The younger mean age of our study population (59 compared with 612 and 643 years) may limit the expression of APOE ε4 and cognitive change but heighten the association of APOE ε4 with coronary artery disease. This may account for our greater APOE ε4 allele frequency (0.21 compared with 0.132 and 0.173) and failure to show an association with a decline in general cognitive ability.
Our cognitive test battery included verbal fluency, a measure of executive function, which was not specifically tested in the other studies. Deficits in executive functions influence a person's ability to work, function appropriately at home, and maintain social relationships.5 These are often the changes that patients complain about after CABG surgery, and this cognitive domain has not been extensively investigated to date.
We assessed cognitive performance at 12 weeks as compared with six weeks in the other studies.2,3 The longer follow up time may unmask the interaction of APOE ε4 and brain injury after CABG surgery in the cognitive domains related to executive function. Long term follow up at one or two years may show a greater affect of APOE ε4 on general cognitive performance.

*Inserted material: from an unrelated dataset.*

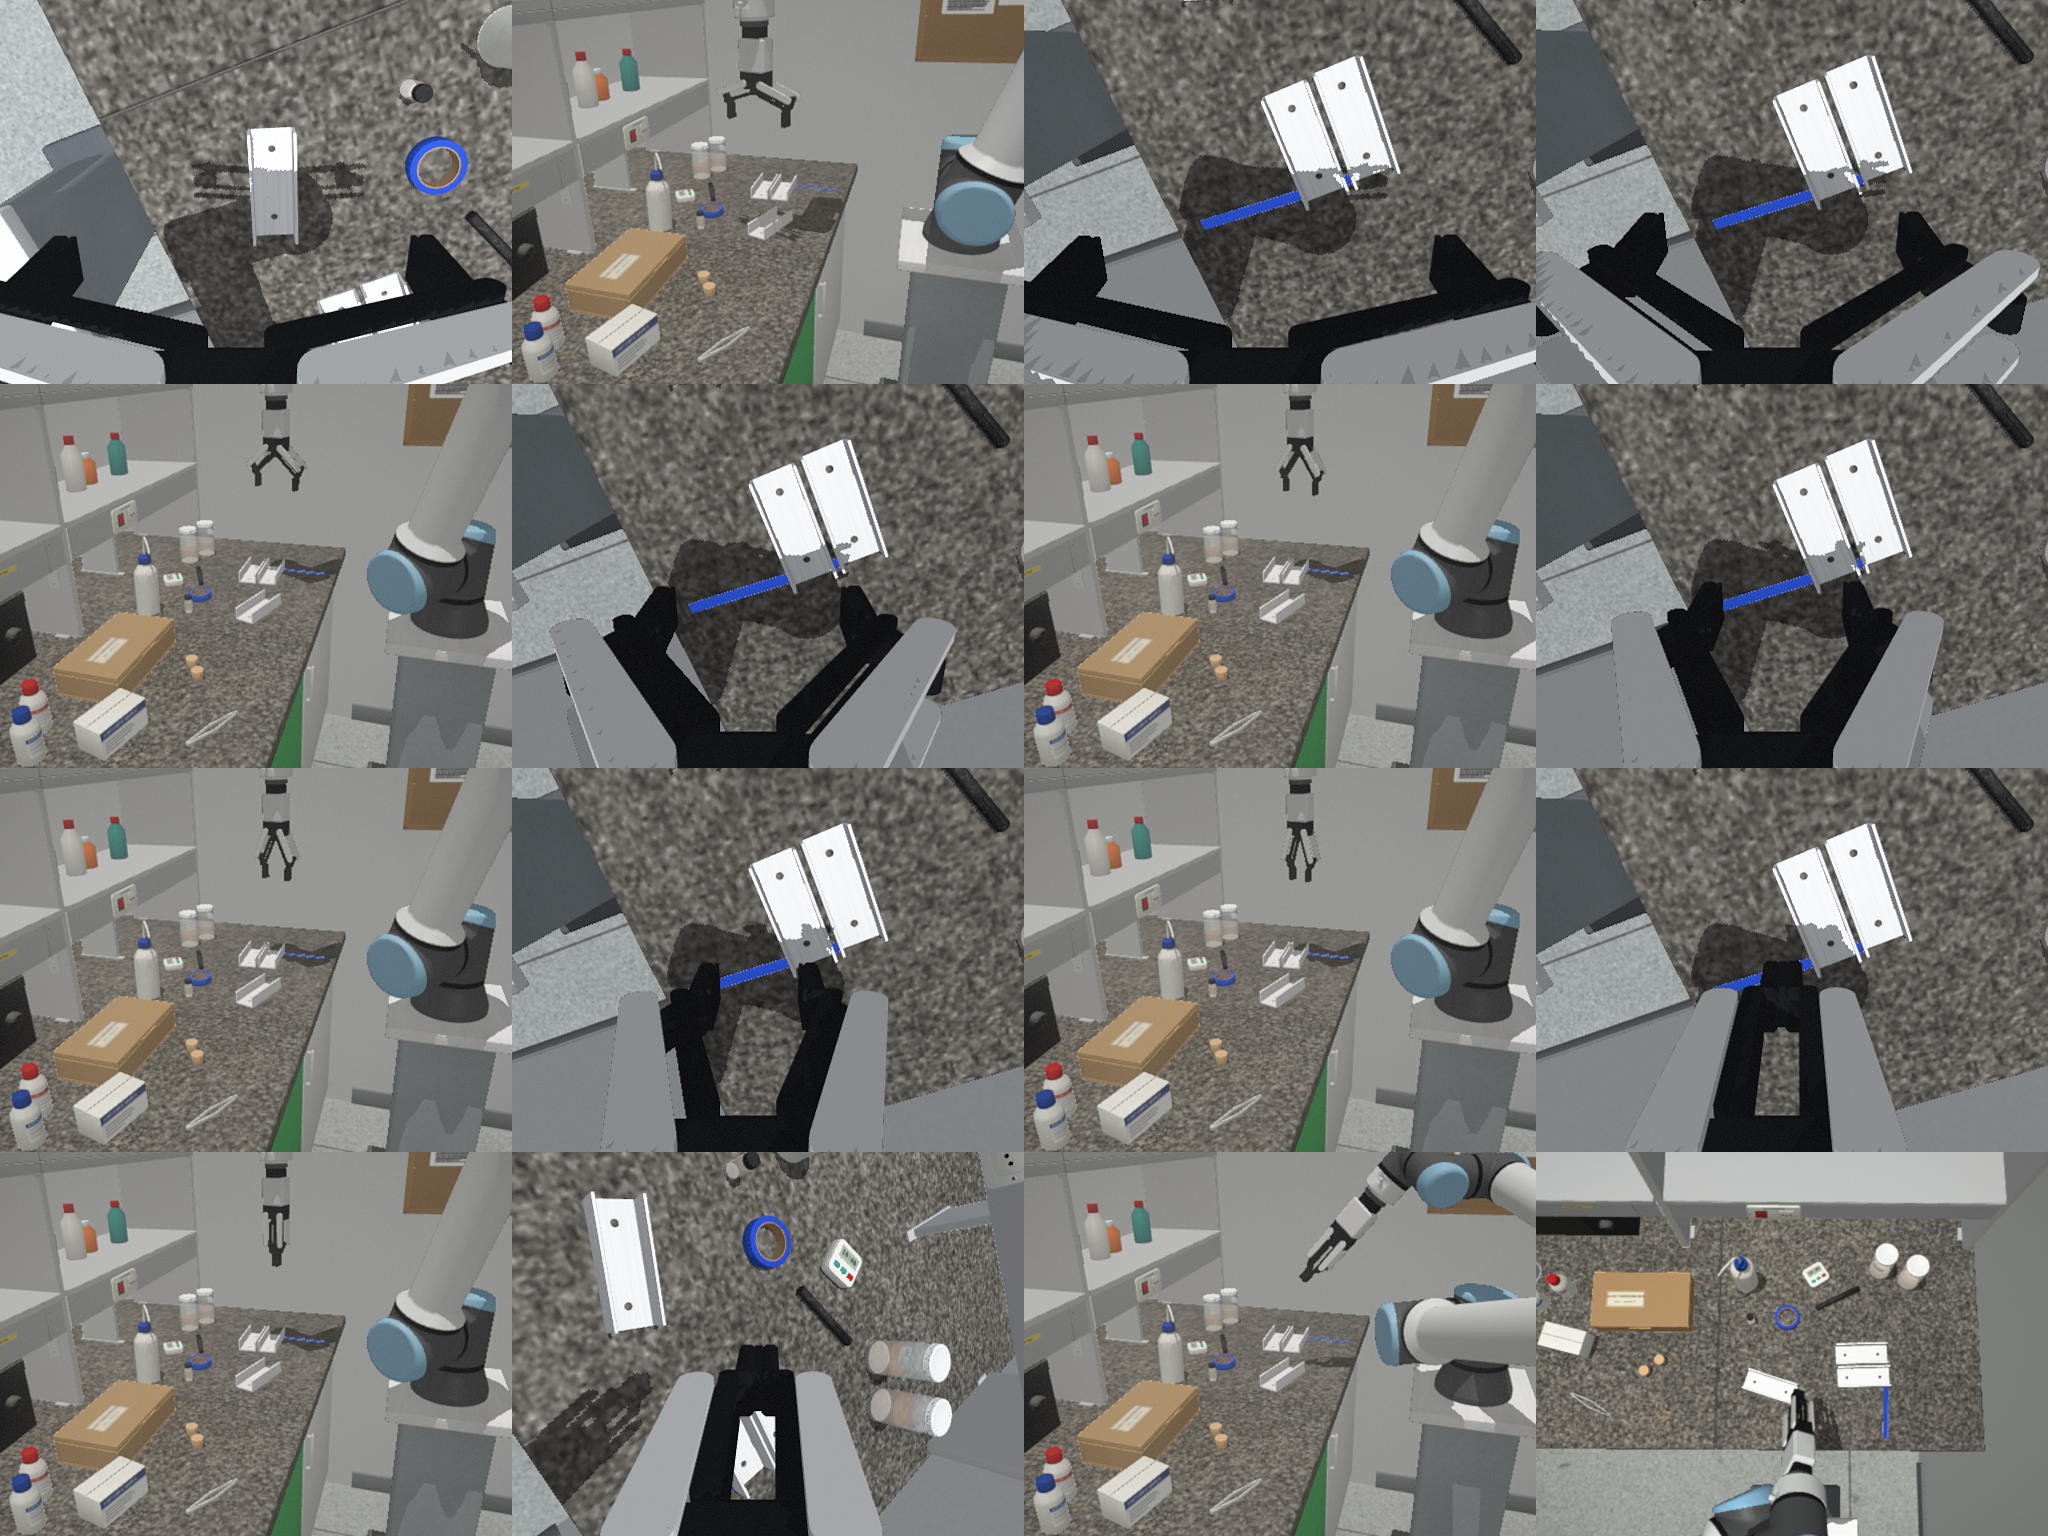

We found no association between APOE genotype and cognitive scores before surgery, which is in agreement with previous studies.2,3 In terms of recognised risk factors for cognitive decline, we found no association between APOE genotype and the presence of palpable aortic atheroma or neurological deficit before surgery.
In conclusion, this study does not support the hypothesis that the APOE ε4 allele confers additional risk of general cognitive or neurological decline after CABG surgery. Rather, it implies a specific effect on long term outcome of verbal fluency that warrants further investigation.
This work was supported by Welcome Trust Grant 050190.